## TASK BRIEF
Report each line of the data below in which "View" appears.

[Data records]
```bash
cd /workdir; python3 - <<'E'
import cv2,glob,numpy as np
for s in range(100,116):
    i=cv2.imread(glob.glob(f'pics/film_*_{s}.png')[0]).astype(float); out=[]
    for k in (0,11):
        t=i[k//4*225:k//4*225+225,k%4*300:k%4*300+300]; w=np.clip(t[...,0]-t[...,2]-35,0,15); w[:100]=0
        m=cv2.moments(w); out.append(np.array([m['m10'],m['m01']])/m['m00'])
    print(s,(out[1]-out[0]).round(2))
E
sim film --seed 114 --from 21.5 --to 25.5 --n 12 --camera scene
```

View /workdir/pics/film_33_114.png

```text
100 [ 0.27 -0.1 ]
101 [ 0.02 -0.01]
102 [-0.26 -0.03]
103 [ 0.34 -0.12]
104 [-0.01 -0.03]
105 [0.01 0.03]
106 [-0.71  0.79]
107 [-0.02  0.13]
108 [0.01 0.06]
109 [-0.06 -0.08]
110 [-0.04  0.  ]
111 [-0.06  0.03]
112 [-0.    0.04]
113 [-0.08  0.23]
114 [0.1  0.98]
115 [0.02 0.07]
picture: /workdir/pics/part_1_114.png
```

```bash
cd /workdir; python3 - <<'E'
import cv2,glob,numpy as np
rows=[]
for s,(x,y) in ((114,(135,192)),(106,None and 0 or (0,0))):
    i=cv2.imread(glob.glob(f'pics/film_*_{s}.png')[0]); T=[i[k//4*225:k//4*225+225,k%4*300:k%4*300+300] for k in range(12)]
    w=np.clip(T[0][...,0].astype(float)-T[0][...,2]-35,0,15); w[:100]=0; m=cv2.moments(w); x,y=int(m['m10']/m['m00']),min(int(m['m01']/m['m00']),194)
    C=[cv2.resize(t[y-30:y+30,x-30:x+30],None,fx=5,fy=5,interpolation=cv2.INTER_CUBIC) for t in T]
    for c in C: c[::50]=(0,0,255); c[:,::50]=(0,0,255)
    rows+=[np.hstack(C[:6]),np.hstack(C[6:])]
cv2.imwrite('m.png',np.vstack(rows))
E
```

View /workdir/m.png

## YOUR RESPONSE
View /workdir/pics/film_33_114.png
View /workdir/m.png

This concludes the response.